- Years active: 2004 - 2019
- Known for: Formula One race engineer

= Antonio Spagnolo =

Italian motorsport engineer

Antonio Spagnolo is an Italian Formula One and motorsport engineer. He has previously served in senior engineering roles for Scuderia Ferrari and Williams Racing.

==Career==
Spagnolo studied mechanical engineering in Italy, completing a master’s degree at the Università degli Studi di Trieste between 1997 and 2002, followed by a postgraduate master’s degree in vehicle engineering at the Università degli Studi di Modena e Reggio Emilia in 2002–2003.
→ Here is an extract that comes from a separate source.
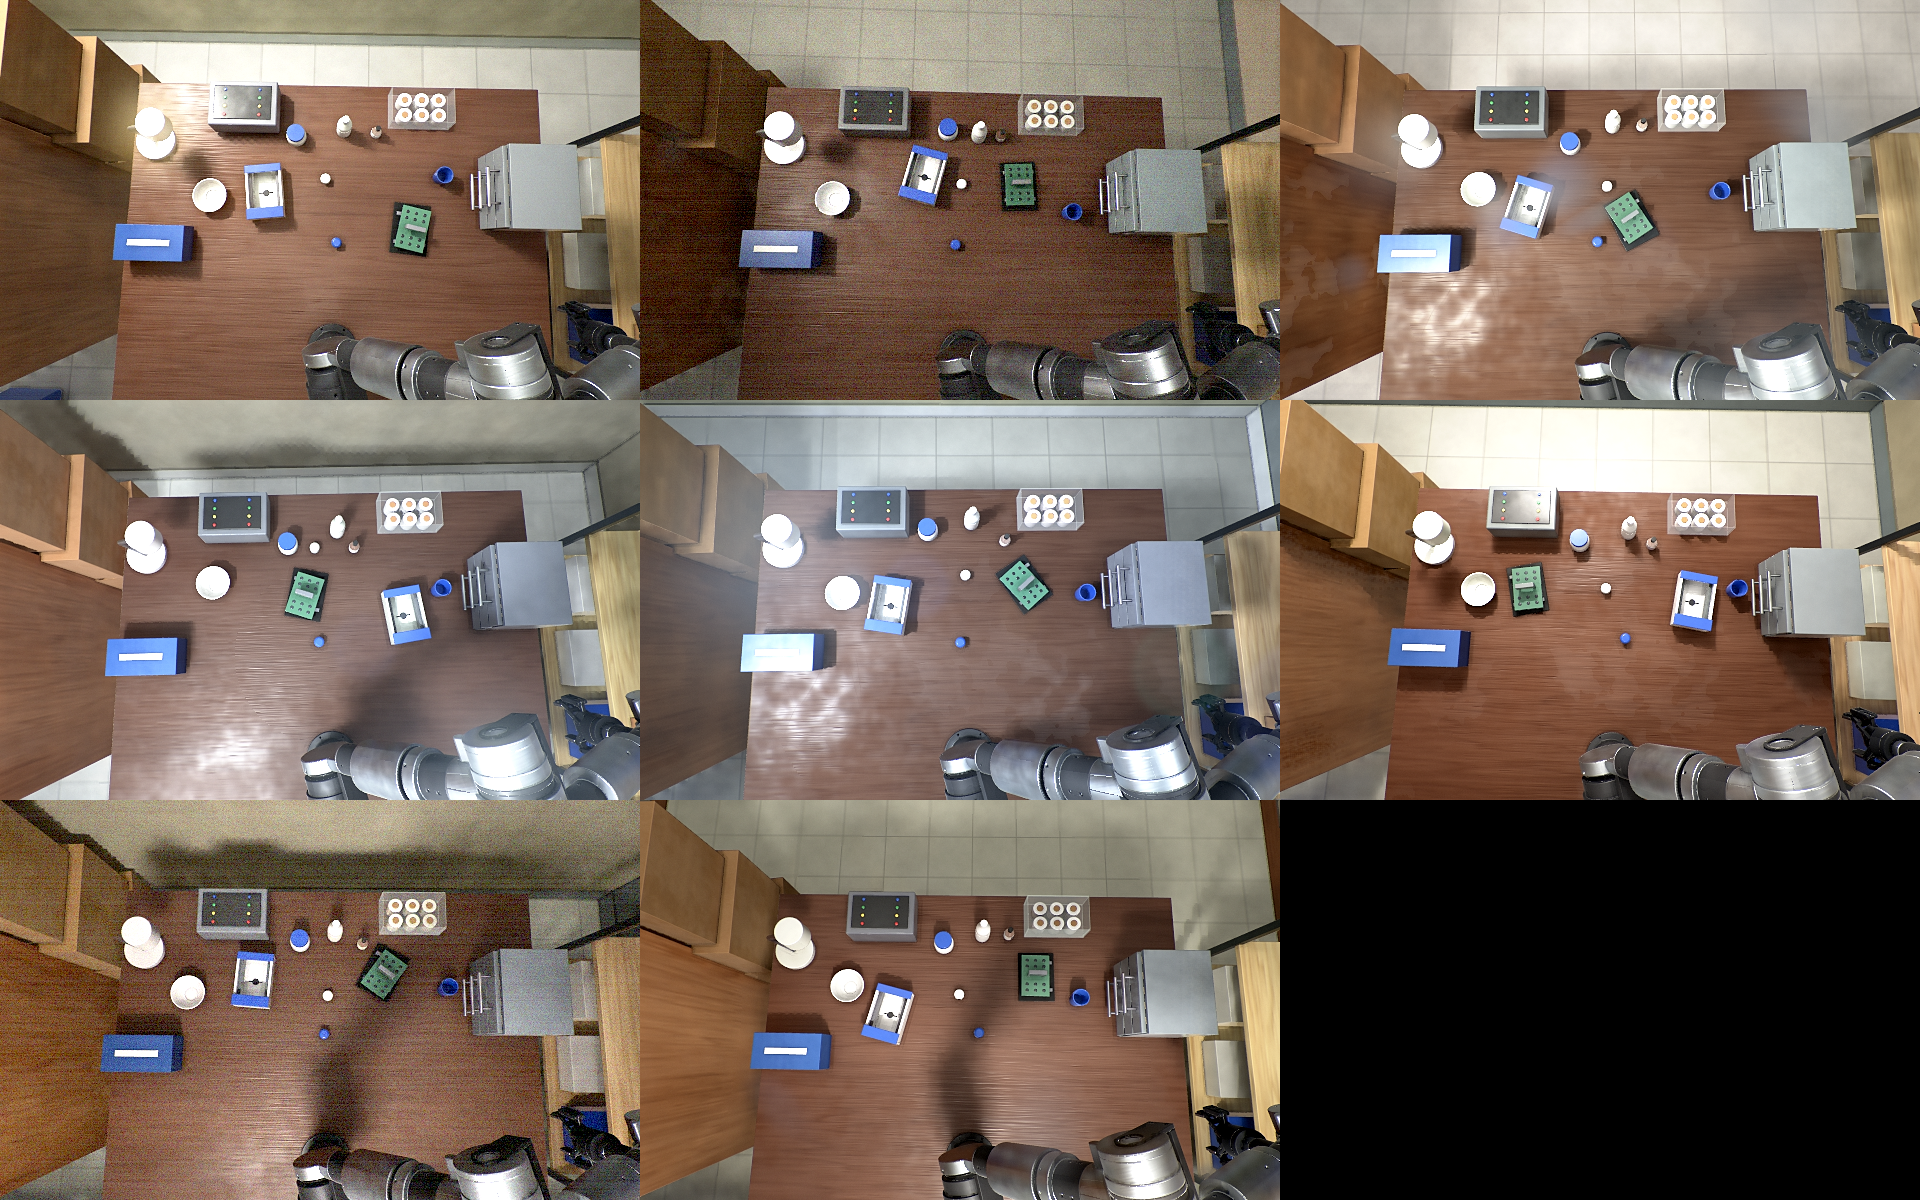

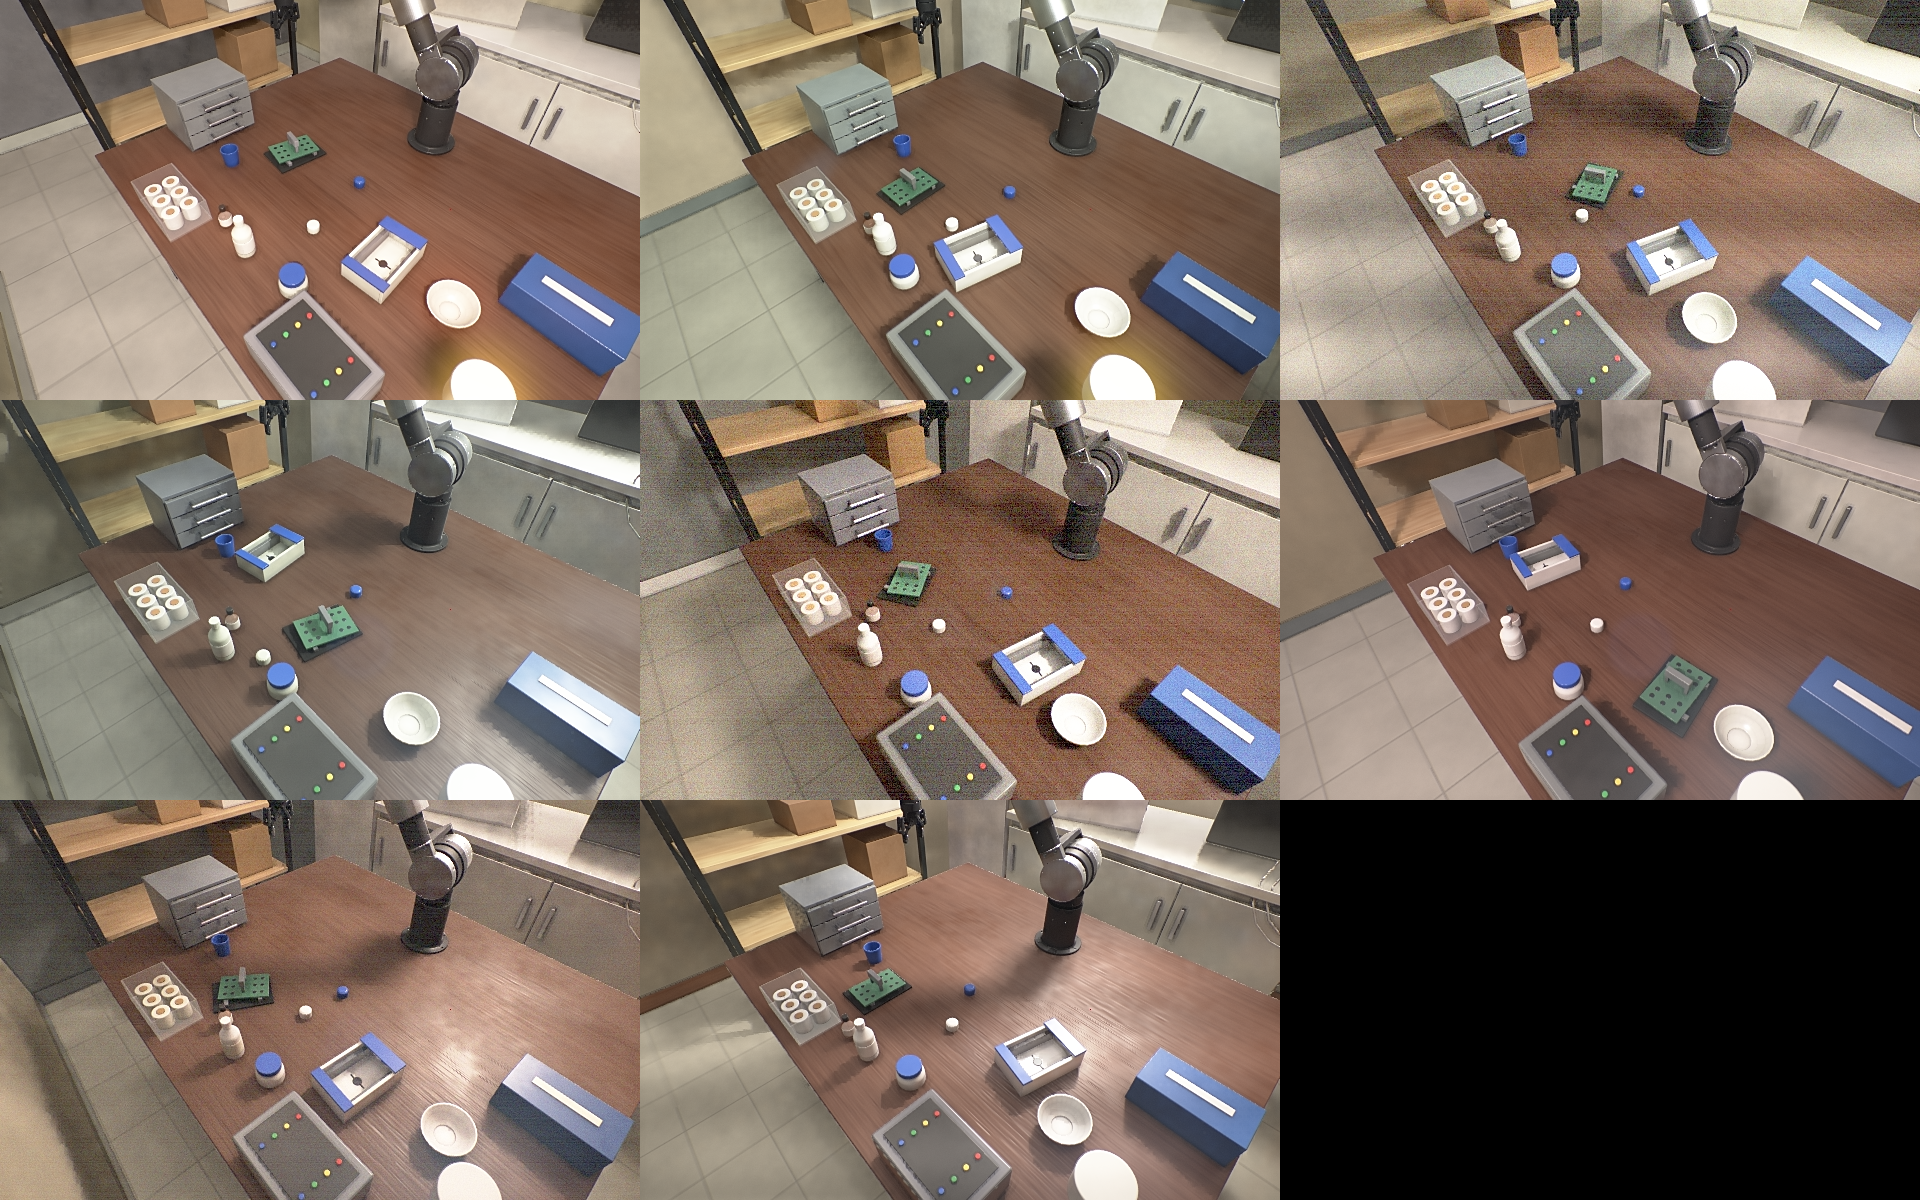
He began his professional motorsport career in 2004 with Minardi as a CAE and performance engineer. In 2005, Spagnolo joined Scuderia Ferrari’s Formula One programme, initially working with the test team as a performance engineer. In 2009, he was assigned as performance engineer to Kimi Räikkönen, and in 2010 took on the same role for Fernando Alonso, a position he held through the end of the 2013 season. In 2014, Spagnolo became Räikkönen’s race engineer following the Finn’s return to Ferrari, but the partnership ended after one season amid communication difficulties. From 2015 to 2016, he was appointed Head of the Tyre Performance Group, leading Ferrari’s tyre analysis and competitor benchmarking during a period of significant regulatory and compound changes.

In 2016, Spagnolo joined Williams Racing as Tyre Group and Competitor Analysis Performance Leader, where he worked on tyre modelling and race simulation, at both the factory and trackside level. He left the team in 2019 and has since taken up a range of engineering consultancy roles including at the Formula One Group.